The linear theory describes from Navier-Stokes equations the space and time evolution of the initial interface perturbation. The case is assumed two dimensional and the parameters are shown in the figure below (ref[1]).

The initial perturbation is defined by the following expression :

\(y_{s} = \eta(t) \cos(kx)\)         (1)

It’s possible to show using various arguments from Bernoulli equations or potential theory that the perturbation evolution is described by the following differential equation:

\(\frac{d^2\eta}{dt^2}(t)= \alpha(k)^2\eta(t)\)         (2)

With:

\( \alpha(k)^2\ = g(\frac{\rho_{h}-\rho_{l}}{\rho_{h}+\rho_{l}})k-(\frac{\sigma}{\rho_{h}+\rho_{l}})k^3\)         (3)
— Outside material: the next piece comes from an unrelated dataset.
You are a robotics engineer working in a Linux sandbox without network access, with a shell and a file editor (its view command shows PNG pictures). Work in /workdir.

\(\sigma\) being the surface tension (N/m) and\(\rho_{h},\rho_{l}\) the heavier and lighter density.

The differential equation (2) has for solution :

\(\eta(t)=\eta(0)cosh(\alpha t)\)         (4)

The calculation assumptions are those conventionally used (ref [2]) for modeling Rayleigh-Taylor instability.

• The domain size is rectangular 1 m(width)x 4 m(height).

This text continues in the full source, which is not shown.